I have the bag of chips clasped between my hands, squeezing, harder and harder, expecting..no, no, hoping to explode the bag. Perhaps Hickory BBQ chips raining down on us like confetti might improve both of our moods. But I’m too hungry and lack the physical strength to pop the bag. I slam the chip bag back on the rack. Hickory Chips and I seem to be having an abusive relationship.

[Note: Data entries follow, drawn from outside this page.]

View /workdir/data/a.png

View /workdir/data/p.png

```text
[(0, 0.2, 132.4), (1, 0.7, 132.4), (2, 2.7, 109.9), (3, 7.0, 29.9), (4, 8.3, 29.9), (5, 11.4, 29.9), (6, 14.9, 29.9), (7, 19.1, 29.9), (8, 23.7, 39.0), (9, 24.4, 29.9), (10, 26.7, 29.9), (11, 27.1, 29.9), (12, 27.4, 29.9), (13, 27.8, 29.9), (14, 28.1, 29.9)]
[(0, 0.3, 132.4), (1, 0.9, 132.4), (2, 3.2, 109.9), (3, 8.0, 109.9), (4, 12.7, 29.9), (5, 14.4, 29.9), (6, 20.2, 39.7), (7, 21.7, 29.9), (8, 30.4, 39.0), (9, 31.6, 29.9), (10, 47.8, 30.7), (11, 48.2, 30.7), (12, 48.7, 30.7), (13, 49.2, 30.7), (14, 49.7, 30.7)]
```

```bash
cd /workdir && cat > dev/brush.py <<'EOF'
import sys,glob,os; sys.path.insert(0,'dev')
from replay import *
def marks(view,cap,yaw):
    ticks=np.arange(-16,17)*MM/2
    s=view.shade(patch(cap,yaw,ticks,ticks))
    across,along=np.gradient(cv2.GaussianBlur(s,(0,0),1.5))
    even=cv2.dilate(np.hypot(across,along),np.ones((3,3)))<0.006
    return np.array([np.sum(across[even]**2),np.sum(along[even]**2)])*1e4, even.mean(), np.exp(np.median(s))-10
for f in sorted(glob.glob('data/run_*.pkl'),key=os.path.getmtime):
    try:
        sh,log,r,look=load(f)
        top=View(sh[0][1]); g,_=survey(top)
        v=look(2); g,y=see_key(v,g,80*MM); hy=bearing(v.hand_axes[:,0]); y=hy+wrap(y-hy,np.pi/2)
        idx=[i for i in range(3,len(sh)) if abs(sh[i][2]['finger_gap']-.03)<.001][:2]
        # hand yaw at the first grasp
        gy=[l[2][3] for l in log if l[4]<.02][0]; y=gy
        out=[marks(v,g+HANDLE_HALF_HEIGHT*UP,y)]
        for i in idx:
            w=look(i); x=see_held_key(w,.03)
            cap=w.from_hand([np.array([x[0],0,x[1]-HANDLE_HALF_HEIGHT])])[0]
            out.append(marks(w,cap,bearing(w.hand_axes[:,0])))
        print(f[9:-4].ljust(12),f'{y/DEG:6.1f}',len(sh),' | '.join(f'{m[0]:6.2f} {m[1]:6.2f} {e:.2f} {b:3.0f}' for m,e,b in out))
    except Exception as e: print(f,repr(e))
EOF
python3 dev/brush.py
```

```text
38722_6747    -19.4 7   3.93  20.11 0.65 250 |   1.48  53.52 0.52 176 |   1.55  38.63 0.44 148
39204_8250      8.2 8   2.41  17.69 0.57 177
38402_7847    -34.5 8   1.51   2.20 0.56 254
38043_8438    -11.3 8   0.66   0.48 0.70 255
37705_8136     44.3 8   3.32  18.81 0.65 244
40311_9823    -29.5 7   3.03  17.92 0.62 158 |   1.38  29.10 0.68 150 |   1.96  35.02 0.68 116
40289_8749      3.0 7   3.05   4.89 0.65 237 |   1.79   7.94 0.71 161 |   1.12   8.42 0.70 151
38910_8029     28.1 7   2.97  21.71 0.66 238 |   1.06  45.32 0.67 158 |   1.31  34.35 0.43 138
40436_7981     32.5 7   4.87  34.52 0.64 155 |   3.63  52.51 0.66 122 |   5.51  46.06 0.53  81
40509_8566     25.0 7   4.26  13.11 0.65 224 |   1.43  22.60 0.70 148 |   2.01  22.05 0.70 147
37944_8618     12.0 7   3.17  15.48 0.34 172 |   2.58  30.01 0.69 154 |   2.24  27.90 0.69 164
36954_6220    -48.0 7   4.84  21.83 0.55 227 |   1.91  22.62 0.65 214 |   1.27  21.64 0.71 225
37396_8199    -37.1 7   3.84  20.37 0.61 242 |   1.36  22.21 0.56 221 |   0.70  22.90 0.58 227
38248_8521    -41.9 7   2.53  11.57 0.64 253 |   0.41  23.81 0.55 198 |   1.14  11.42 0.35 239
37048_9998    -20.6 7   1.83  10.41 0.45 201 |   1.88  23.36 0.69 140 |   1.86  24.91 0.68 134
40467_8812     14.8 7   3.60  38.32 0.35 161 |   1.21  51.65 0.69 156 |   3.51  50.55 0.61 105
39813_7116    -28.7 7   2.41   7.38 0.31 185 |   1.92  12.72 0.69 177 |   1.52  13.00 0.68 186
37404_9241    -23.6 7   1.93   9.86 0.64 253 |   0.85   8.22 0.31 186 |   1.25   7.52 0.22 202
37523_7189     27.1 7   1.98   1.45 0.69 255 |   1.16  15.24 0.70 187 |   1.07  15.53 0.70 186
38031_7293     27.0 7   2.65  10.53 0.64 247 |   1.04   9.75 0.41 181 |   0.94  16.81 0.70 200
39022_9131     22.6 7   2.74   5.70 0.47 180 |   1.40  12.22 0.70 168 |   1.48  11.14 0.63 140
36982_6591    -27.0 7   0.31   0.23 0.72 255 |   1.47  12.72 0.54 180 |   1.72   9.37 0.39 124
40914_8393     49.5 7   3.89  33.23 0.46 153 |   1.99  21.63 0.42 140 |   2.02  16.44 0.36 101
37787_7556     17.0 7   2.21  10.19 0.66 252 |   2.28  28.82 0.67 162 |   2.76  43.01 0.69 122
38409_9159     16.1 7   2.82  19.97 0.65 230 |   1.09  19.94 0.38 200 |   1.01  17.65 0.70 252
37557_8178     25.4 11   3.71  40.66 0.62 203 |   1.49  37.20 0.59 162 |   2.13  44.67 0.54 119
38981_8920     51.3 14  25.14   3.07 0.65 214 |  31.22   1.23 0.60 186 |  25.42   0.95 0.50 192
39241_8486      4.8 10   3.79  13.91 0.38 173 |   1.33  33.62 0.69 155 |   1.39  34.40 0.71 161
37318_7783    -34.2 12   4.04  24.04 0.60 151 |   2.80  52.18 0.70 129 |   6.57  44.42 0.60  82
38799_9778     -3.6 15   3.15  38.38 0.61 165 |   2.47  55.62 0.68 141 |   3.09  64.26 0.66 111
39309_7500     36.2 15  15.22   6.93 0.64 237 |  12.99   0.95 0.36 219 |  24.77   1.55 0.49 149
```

Her: One eye almost closed, the other shaded heavily by a flickering eyelid, “Cheese? Do you want cheese?”
Me: “Cheese? Cheese? Do I want cheese? Do you have swiss lettuce back there? Swiss tomatoes? Swiss mayonnaise? I want SWISS as in a footlong roast beef and SWISS on wheat. So yeah, I want cheese, swiss cheese!”
She is slowly moving her arms doing something, I wouldn’t know, I’m fixated on her face and realize, ‘Oh, good grief, she’s stoned! No wonder she took so long to get out here, she was on a “smoke break.” ‘Well, that’s also none of my business, this is within the city limits, they have police to deal with this shit too. What IS my business, however, is getting my lunch before all Dickery brakes loose.
Her: “Do you want…”
Me: “No! No I don’t! Let’s just put an end to this.”, assuming she was going to ask about veggies and “special sauces”.
It’s only taken her nine hours to make a sandwich, (again, again it’s been maybe 10 minutes since I walked through the door).
I’m salivating as I watch my paper wrapped sedative slide towards the register. My mood is improving by leaps and bounds by the second. She rings up my lunch order. Feeling guilty but certainly not responsible for how this whole event transpired, I give the woman a 50% tip. Looking down she said in a low voice, “Thank you.” She then looks up, wide eyed, which I didn’t think was possible, and said in a very loud tone, “I HATE COPS!”
Decreased Brain Function ✓:
At that moment, I realized that not once during the 36 hour, (okay, 6 minute), sandwich assembly did I ever look down at what she was doing. This was literally the one reason I went to Subway in the first place. I guess the worst she could have done was put Drano® in my sandwich. The chocolate milk will certainly coat my innards protecting them from any harm, (I give myself unqualified medical advice as well).
I responded to her vitriol with, “I assume our little interaction here didn’t change your mind any?”
She replied with a definitive, “No! No it has not!” She then slothfully shuffled back to the kitchen and beyond, presumably to resume her smoke break.
I sit in the empty Subway enjoying my 6 inch, ham and provolone on white bread. The sandwich, although not what I ordered, is untainted, delicious and is apparently just what I deserve.
Now please, don’t go blowing up the comments section on how horrible this woman treated me; she was just doing the best she could. I guess it was partially my fault for going in there hungry. But, I’ll leave it up to you to decide the right or wrong of it.